Neuropsychological test

The Tower of London test is a test used in applied clinical neuropsychology for the assessment of executive functioning specifically to detect deficits in planning, which may occur due to a variety of medical and neuropsychiatric conditions. It is related to the classic problem-solving puzzle known as the Tower of Hanoi.

The test was developed by the psychologist Tim Shallice.

==Test==
The test consists of two boards with pegs and several beads with different colors. The examiner (usually a clinical psychologist or a neuropsychologist) presents the examinee with problem-solving tasks: one board shows the goal arrangement of beads, and the other board is given to the examinee with the beads in a different configuration. By moving beads from one peg to another, the examinee must alter the second board to match the first - a task that requires a degree of thinking ahead.

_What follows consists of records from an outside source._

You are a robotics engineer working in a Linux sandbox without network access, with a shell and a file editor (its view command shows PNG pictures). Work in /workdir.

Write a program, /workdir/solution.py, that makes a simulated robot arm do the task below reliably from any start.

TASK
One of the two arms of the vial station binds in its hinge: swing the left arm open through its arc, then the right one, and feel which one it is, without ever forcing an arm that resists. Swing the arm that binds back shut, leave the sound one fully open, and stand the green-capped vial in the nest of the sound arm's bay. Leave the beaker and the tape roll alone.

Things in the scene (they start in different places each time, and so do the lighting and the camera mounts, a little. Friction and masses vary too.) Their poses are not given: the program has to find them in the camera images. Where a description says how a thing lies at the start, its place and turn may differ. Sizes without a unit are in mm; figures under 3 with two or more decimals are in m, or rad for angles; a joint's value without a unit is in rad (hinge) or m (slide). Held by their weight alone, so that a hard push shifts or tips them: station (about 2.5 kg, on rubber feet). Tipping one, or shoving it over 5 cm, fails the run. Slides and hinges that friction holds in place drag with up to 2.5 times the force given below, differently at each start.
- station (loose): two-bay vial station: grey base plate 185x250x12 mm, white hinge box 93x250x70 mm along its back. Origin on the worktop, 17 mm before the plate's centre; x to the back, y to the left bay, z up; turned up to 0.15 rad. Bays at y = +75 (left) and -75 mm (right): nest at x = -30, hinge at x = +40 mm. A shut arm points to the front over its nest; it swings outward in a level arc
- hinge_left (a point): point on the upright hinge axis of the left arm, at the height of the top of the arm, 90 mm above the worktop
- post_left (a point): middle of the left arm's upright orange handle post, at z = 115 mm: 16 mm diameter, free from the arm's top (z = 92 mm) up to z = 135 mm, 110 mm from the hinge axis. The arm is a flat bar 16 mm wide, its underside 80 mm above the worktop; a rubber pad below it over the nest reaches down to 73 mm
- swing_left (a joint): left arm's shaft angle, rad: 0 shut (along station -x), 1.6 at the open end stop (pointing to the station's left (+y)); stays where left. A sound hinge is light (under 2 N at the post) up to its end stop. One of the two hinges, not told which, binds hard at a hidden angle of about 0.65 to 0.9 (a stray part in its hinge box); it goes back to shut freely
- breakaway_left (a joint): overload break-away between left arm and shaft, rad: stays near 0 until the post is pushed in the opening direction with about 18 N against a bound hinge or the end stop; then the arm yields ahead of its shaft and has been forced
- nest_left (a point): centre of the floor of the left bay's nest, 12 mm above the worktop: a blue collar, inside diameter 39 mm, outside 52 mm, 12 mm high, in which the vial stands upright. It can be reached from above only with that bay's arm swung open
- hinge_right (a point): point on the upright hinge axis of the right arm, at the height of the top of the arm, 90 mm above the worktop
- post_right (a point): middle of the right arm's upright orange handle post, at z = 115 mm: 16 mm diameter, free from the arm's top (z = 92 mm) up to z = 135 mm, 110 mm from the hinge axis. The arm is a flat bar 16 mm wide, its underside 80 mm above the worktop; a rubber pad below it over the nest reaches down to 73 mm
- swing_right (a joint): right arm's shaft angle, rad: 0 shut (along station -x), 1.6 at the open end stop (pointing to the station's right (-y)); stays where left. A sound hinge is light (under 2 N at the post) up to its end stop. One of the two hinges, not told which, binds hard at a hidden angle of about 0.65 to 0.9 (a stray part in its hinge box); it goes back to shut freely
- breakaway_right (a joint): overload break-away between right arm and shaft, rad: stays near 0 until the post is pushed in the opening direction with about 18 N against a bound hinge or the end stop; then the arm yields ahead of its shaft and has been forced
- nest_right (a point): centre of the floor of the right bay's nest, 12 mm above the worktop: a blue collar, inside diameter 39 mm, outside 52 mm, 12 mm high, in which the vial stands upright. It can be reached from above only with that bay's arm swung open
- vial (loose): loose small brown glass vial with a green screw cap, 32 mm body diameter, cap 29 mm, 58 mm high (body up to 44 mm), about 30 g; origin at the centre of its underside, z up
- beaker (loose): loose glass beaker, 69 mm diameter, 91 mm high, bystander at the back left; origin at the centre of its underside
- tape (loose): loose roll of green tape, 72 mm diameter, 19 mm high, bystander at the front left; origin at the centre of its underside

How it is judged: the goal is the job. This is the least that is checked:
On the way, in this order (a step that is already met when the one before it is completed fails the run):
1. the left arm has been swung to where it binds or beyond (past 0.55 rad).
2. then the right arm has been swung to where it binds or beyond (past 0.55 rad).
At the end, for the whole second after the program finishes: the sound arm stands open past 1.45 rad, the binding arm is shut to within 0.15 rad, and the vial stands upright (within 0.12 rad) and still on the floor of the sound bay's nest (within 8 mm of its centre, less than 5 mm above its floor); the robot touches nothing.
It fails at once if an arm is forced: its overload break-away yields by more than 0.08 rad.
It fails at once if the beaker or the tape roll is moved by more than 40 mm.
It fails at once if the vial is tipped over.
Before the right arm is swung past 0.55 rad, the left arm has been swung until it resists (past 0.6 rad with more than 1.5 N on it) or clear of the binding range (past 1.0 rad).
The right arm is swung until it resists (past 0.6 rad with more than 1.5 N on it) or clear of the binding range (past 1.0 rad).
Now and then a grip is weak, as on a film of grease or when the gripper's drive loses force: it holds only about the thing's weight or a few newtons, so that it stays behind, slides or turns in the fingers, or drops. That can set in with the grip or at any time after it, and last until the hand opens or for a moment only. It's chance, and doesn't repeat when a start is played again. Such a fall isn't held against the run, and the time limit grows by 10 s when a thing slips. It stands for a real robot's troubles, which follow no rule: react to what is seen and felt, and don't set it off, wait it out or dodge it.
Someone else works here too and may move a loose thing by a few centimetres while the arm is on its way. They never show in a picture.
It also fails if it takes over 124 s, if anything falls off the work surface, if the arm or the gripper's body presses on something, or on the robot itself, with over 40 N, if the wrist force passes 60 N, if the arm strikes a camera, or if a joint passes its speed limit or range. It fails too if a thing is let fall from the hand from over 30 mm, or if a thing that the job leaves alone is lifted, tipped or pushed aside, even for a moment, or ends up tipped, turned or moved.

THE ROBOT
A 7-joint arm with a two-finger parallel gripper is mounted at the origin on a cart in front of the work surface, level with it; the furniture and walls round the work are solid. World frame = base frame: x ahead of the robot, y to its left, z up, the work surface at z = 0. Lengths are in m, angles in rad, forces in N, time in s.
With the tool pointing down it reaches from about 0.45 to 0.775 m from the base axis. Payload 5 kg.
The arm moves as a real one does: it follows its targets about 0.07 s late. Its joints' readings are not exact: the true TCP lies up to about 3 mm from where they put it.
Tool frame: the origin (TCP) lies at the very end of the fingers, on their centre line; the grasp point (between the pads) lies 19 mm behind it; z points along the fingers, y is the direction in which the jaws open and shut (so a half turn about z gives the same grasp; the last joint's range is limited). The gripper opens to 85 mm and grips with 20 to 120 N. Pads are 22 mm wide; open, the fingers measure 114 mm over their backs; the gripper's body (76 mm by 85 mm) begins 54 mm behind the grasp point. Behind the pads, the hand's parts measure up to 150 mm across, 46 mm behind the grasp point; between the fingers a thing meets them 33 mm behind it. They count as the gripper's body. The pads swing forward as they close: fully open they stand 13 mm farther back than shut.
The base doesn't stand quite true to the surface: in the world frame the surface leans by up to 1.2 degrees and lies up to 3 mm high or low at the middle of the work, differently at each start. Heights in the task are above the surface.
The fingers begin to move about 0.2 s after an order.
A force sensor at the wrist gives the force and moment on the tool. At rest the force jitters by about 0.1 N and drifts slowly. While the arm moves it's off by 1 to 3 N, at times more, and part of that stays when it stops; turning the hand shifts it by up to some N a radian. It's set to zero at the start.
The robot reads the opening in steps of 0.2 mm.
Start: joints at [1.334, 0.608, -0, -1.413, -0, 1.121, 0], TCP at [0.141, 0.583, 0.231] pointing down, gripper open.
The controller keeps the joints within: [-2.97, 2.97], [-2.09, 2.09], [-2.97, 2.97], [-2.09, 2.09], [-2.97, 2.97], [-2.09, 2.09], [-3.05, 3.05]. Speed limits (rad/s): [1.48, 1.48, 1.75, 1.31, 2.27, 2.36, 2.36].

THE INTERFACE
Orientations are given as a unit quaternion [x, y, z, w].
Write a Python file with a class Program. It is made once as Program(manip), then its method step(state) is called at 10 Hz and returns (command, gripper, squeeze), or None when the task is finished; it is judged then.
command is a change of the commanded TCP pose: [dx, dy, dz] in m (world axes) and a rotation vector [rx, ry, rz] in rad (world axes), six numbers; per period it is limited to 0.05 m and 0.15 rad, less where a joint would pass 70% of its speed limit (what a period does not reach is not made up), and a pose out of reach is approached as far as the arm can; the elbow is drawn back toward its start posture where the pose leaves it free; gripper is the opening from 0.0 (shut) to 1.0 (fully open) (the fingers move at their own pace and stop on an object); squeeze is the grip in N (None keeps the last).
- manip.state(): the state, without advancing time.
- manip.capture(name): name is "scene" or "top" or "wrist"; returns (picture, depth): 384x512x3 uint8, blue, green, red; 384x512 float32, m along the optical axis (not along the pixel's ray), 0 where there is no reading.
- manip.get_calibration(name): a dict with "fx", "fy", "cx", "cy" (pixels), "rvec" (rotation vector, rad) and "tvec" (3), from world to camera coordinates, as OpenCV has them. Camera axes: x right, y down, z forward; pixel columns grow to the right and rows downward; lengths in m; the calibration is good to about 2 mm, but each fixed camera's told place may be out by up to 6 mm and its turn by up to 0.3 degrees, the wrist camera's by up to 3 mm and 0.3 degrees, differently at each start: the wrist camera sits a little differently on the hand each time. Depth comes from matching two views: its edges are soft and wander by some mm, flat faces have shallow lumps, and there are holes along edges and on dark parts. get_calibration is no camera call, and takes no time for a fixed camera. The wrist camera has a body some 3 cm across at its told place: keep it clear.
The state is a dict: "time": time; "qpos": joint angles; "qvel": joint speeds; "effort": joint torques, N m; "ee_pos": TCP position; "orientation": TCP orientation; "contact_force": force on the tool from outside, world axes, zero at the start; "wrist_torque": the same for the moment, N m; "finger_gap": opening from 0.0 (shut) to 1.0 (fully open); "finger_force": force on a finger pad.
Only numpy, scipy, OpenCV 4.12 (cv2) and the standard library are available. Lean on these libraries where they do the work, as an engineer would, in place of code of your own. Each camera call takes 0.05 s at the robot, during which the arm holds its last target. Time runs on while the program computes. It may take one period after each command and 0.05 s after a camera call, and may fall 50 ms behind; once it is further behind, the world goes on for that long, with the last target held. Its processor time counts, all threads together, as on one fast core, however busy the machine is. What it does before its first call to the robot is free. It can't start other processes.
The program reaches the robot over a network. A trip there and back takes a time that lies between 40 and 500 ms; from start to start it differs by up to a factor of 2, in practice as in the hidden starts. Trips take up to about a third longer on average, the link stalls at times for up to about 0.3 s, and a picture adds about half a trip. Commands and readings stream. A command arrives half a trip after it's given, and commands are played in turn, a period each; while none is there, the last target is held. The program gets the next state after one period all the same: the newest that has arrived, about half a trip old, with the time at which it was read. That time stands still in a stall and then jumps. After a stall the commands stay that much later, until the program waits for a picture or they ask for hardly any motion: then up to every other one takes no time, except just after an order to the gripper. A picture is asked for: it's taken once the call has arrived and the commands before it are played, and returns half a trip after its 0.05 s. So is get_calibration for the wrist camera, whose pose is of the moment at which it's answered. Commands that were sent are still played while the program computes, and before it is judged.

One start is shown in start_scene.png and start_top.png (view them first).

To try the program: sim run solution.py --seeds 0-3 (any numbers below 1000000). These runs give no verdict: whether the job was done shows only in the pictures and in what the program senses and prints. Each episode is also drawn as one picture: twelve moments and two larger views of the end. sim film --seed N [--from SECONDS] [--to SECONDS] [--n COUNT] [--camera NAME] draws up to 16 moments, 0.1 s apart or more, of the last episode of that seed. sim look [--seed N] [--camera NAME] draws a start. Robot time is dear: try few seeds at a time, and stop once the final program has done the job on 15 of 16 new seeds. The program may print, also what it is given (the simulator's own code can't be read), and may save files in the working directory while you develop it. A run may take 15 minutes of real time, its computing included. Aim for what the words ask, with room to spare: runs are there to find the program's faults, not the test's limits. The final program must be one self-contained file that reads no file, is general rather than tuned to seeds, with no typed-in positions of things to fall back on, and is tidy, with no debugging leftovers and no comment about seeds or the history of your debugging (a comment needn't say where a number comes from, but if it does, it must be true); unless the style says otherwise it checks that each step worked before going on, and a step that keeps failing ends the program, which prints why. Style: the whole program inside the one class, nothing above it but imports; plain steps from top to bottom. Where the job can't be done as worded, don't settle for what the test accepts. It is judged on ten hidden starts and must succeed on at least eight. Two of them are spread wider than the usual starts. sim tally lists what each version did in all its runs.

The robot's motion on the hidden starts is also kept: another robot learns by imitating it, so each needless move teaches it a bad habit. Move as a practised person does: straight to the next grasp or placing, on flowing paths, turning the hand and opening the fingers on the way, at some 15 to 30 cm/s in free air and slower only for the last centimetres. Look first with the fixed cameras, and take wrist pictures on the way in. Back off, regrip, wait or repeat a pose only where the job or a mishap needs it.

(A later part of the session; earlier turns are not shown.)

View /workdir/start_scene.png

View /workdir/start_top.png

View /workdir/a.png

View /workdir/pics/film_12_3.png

One common use of the test is for diagnosis of executive impairment. The performance of the examinee is compared to representative samples of individuals of the same age to derive hypotheses about the person's executive cognitive ability, especially as it may relate to brain damage. A certain degree of controversy surrounds the test's construct validity.

==Variants==
Several variants of the test exist. Shallice's original test used three beads and pegs with different heights, although later researchers have generalized this to more beads without a peg height restriction. Versions of the test are available from a number of sources, including a stand-alone test by William Culbertson and Eric Zillmer (published by Drexel University) and a child/adolescent version that is part of the original NEPSY neuropsychological battery of tests by Marit Korkman, Ursula Kirk, and Sally Kemp (although removed from the second edition). A computerised variant, known as the Stockings of Cambridge test, is available as part of the Cambridge Neuropsychological Test Automated Battery (CANTAB).